Bailarina

Bailava. Assim parecia ser feliz nos anos tenros de sua vida. Para si, para seus pais, irmãos, avós, tios e primos. E nos seus passos, ligeiros e precisos, não se enxergava, deslumbrada com um mundo que parecia existir para admirar. Preciosos, como eram os desejos e as esperanças que toda família sobre ela fazia repousar, seus movimentos eram bênçãos espargidas com alegria, na inconsciência de viver para ser adorada, sem ter visto sequer um reflexo em calmo espelho d’água.

Mas o tempo, esse inimigo da perfeição, que traga cada momento, depositando-o no passado e alterando a percepção de quem rememora, não se fez cúmplice. E aquela, cujo nome conduz felicidade, que não se olhava, percebeu que o corpo mudou. E lembrar do que foi, do que passou e viveu, ganhou significado, algo até então desapercebido.

Continuou a bailar, mas já com passos amplos, movimentos de maior alcance. Prestava atenção, buscava espelho, se enxergava, notava imperfeições que ninguém reparava. Os desejos mudaram, promessas surgiram, um constante peso sobre as esperanças familiares. Não era criança. A beleza dos atos infantis dando lugar ao sorriso adolescente, com a pureza dos lábios ainda intocados.

Um sentimento e um vazio, afirmação e negação em idêntico espaço, como se não coubessem em seu exasperado coração. O contraditório evolver das emoções de uma vida que já não quer ser esperança, mas realizar. A incerteza de continuar ou desviar, indicativos de perseverar ou recomeçar. Como recomeçar, sem as forças que a idade e a experiência não legaram? Como perseverar quem não enxerga a contra esquina? Arrojar-se, desprovida de certezas, é a licença que possui a juventude e que a autoestima afirma ser madura.

Novo começo, novo retorno, nova vida que deslumbra; será que compreende a imensidão à sua frente? Não enxerga a contra esquina, mas deduz.

Continua a luzir, mas não sabe quem capta suas ondas. Adulta, não se acomoda, nem se estima, apenas corre para não lembrar, para deixar signos e significados guardados com sua infância.
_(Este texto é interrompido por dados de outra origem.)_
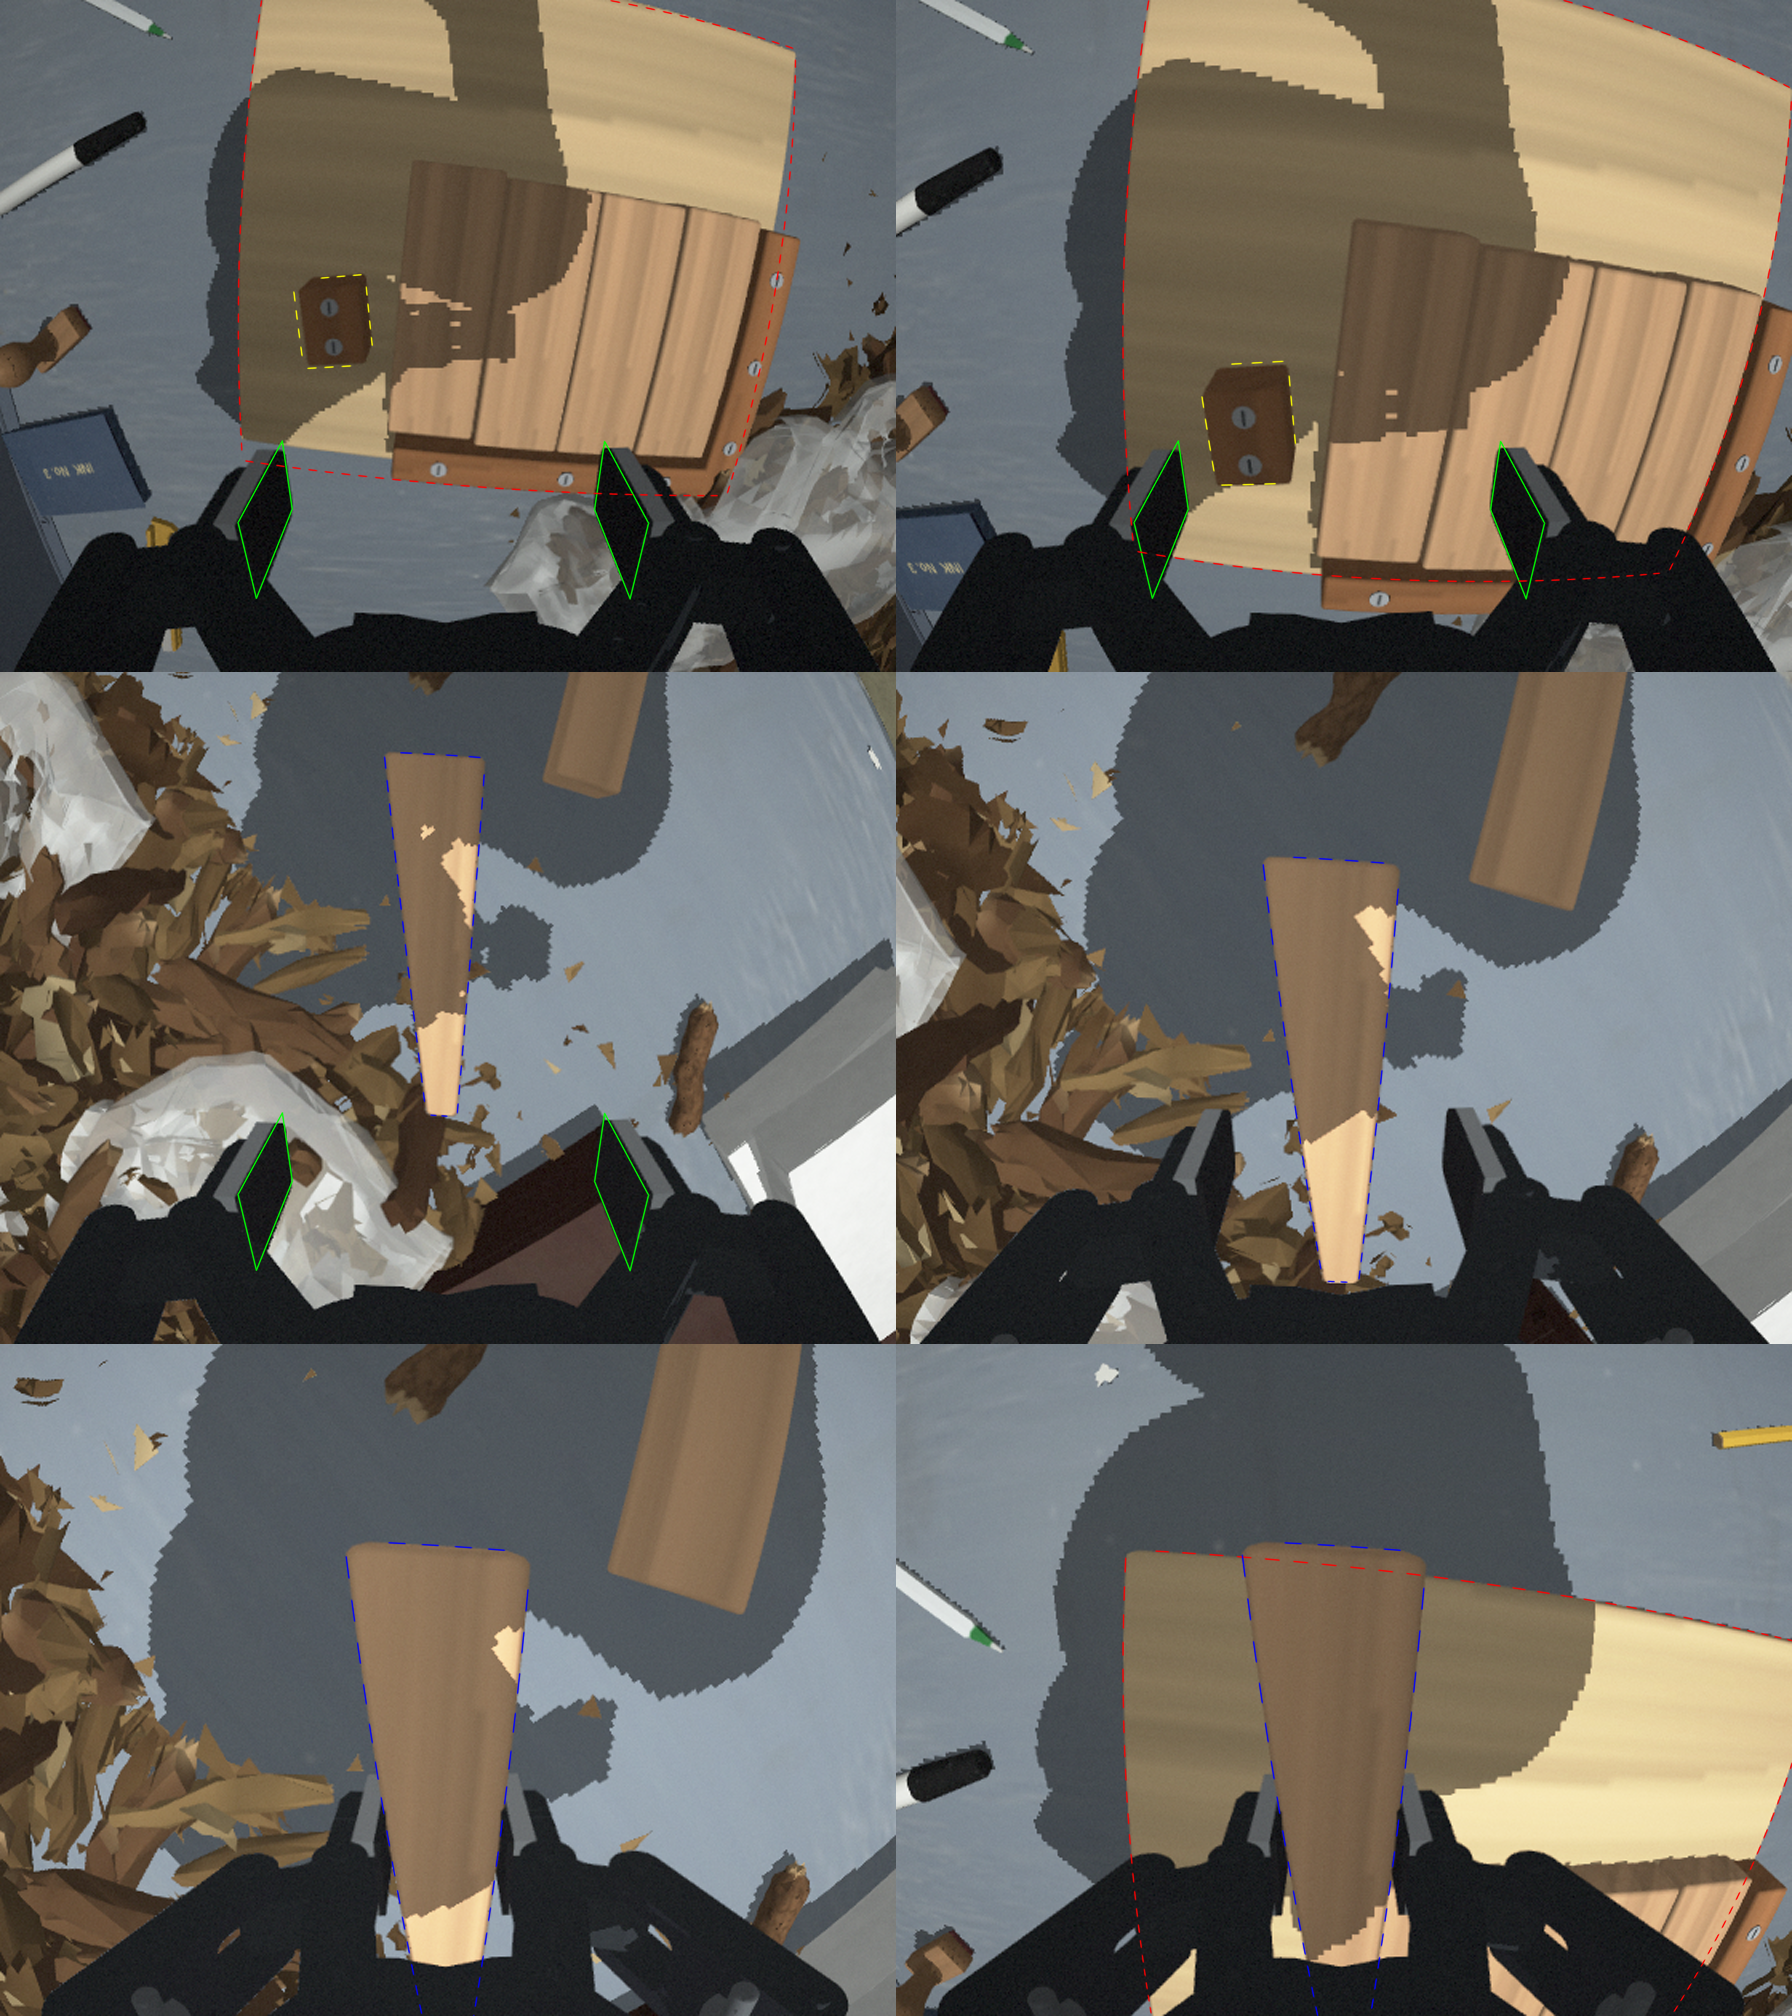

Versos tristes de Florbela Espanca, de sonetos com que se identifica:

Quem me dera encontrar o verso puro,

O verso altivo e forte, estranho e duro,

Que dissesse, a chorar, isto que sinto!!

Tornar ao sentido da vida é enxergar-se em nova vida. Restituir aos seus o direito de contemplar e abençoar, não pelo que há de ser. Esquecer o que um dia foi promessa. E é Florbela quem novamente consola o coração feminino que sente e não diz, o sorriso que não trai o que a alma padece, o desejo que derrama em jarros:

Ó mulher! Como és fraca e como és forte!

Como sabes ser doce e desgraçada!

Como sabes fingir quando em teu peito

A tua alma se estorce amargurada!

 

Quantas morrem saudosas duma imagem

Adorada que amaram doidamente!

Quantas e quantas almas endoidecem

Enquanto a boca ri alegremente!

E libertar-se nos versos de um poema que aprendeu bailar. E bailando vai, a escrever com seu corpo outros versos de signo e significado que só quem conhece a chave de ler saberá entender.